The recent death of Tony Wilson has prompted a few mentions of the influence on him of Situationist ideas. Most famously, the name of the Hacienda club in Manchester was apparently inspired by a statement in Ivan Chtcheglov's Formulary for a New Urbanism (1953) that 'the Hacienda must be built'. The following extracts are from Howard Slater's Graveyard and Ballroom: A Factory Records Scrapbook, originally published in his excellent Break/flow magazine in 1999. It presents a more nuanced discussion of the relationship between music, commerce and radical ideas that the kneejerk dismissal of the likes of Wilson as simply 'situationist recuperators' (see for instance this recent discussion at libcom). Image is from a 1978 Factory flyer.

There are many Situationist references around Factory Records that range from the obvious (Haçienda) to the tenuous (Stockholm Monsters named after Swedish youth riots of 1956?). Most would be agreed that this influence stems from Factory impresario Tony Wilson who had met short-lived SI member Christopher Grey at Oxbridge and once flashed a copy of the Situationist International Anthology during a Factory documentary, Play At Home, on Channel 4 (1984).

The closeness between Tony Wilson and the long-term Factory act the Durutti Column may suggest that this group's mainstay, Vini Reilly, shared Wilson's enthusiasm: on A Factory Sample Reilly lists ex-band members in terms of 'Exclusions' and includes, as his image contribution, the Situationist Group's 'Two Cowboys' graphic. There was the sandpaper album sleeve after Debord's book Memoirs and Wilson's management alter-ego, in a reference to the French student uprisings of 1968, was called Movement of the 24th January.

These connections between Tony Wilson and a popularisation of the Situationists was made explicit by Factory's sponsoring of the ICA's SI exhibition catalogue in 1989 and by hosting the 1996 SI conference at the Haçienda. However, most people within a post-situationist milieu would more than likely view Wilson and Factory with suspicion: he has been a long term TV presenter with Granada and a music industry mogul via Factory Records (albeit a company that went into receivership, appears to have kept minimal financial records and seemed more interested in 'sacrificing' its wealth on buildings and ostentatious interior design).

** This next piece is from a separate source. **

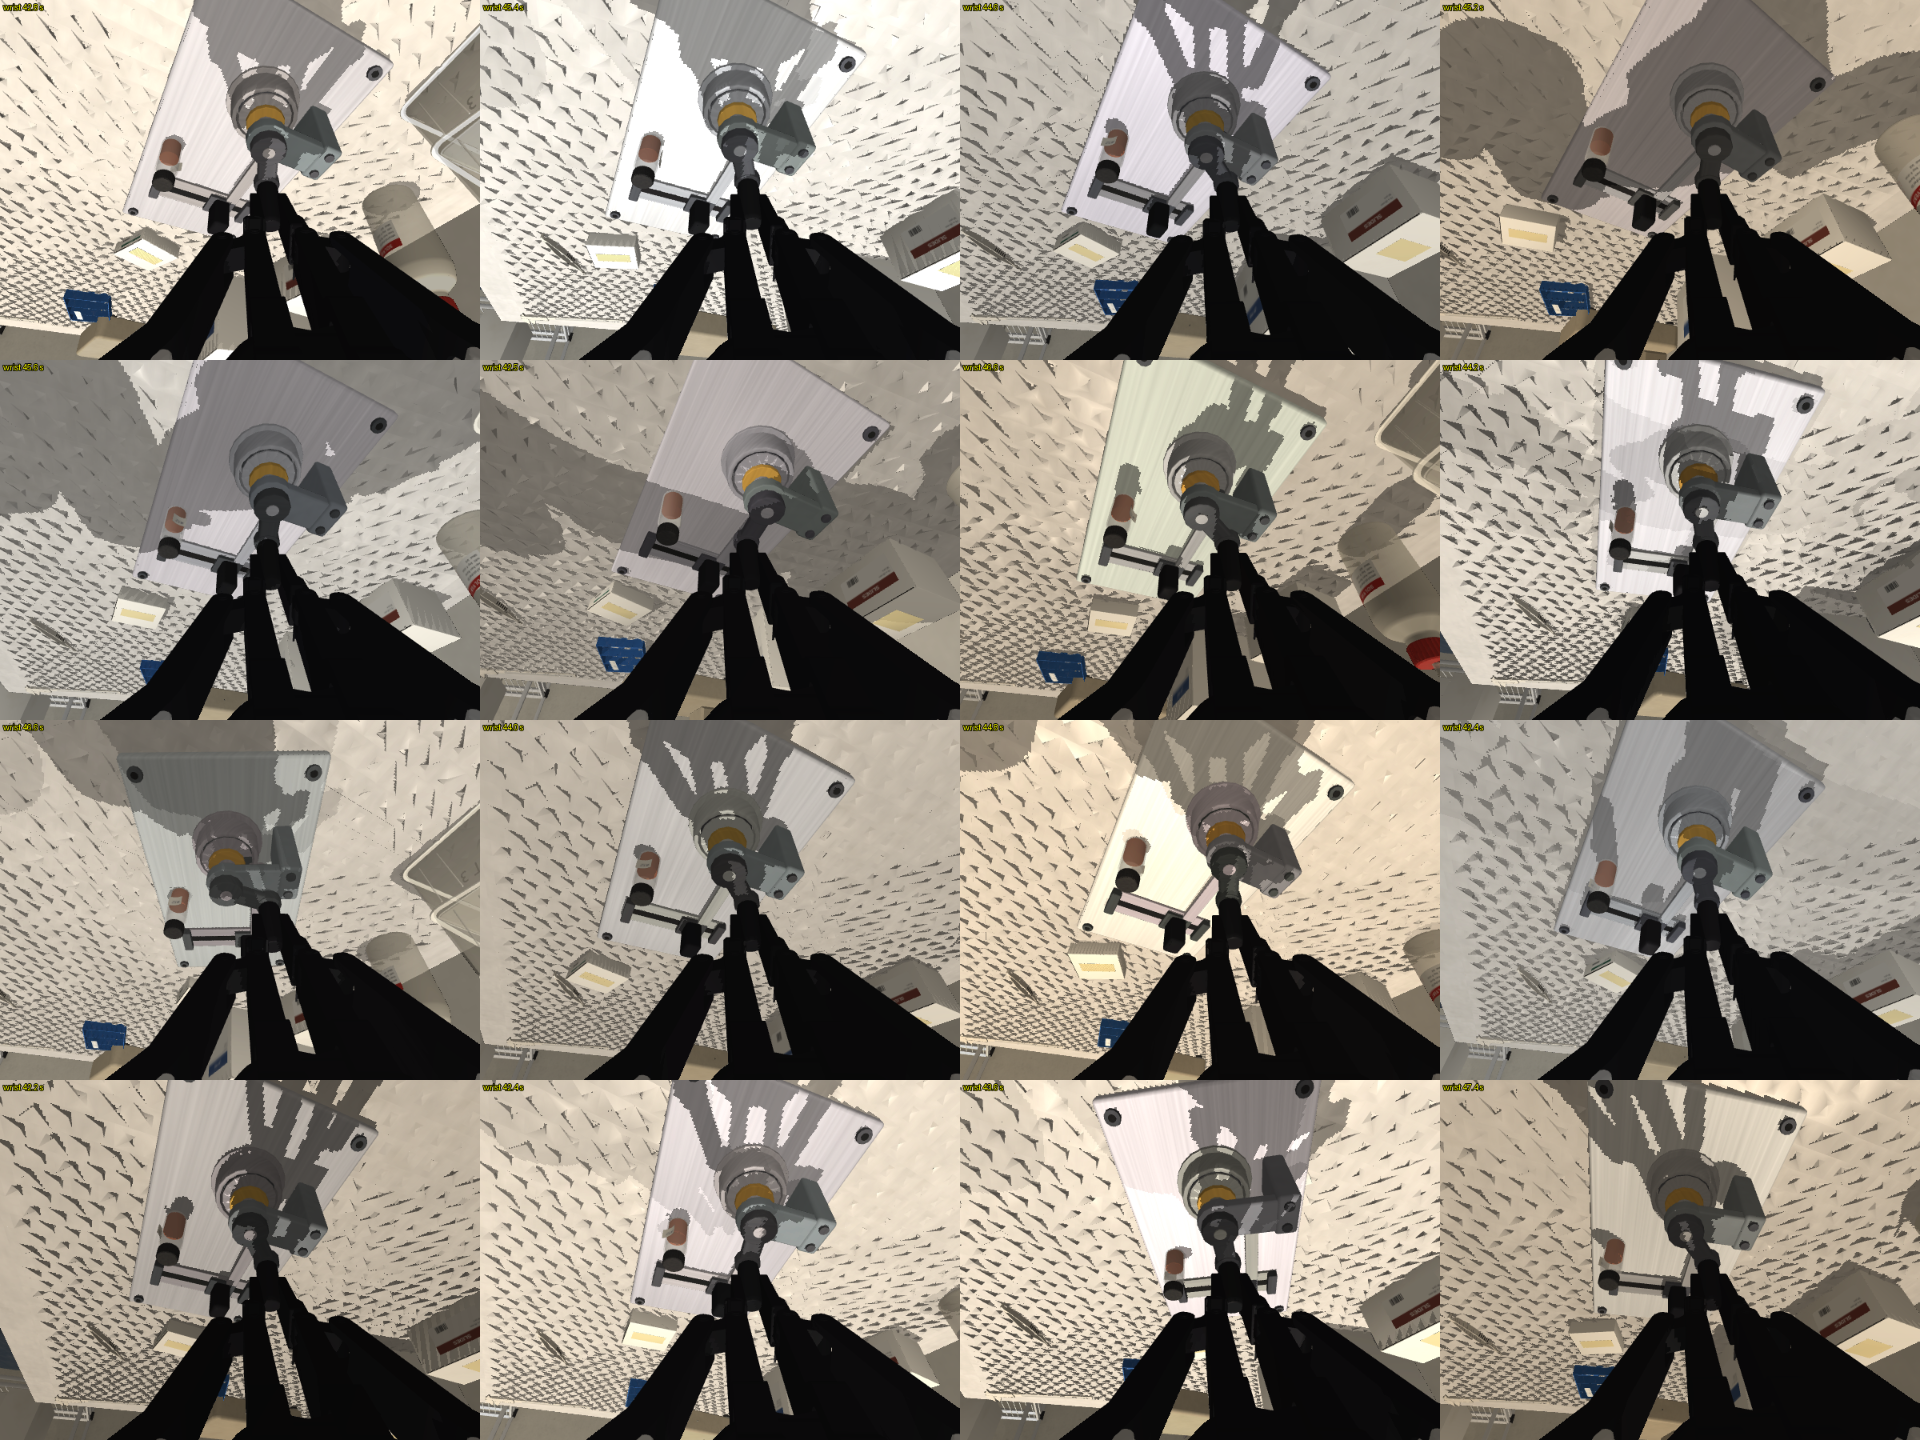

To all extents and purposes Wilson occupies a position within the 'spectacle' but it should not be forgotten that Guy Debord's one-time publisher Gerald Lebovici was just as similarly involved with the entertainment industry through his activity in French cinema and publishing. Contradictions such as these are fruitful for discussion for they keep alive the issues about how best to promote and popularise revolutionary ideas: from within or from without? Can a particular social context be more conducive to these ideas than another? Is it more fruitful in the media, at the workplace, or in a club? Can music and cinema be revolutionary? What wider, transversal effects can a slight shift in cultural paradigms have? These contradictions also reveal something about the 'establishments' people are fighting against. What contents will it co-opt and why? How much is allowed through? Where does censorship begin? In sleep or at the end of an assassins rifle?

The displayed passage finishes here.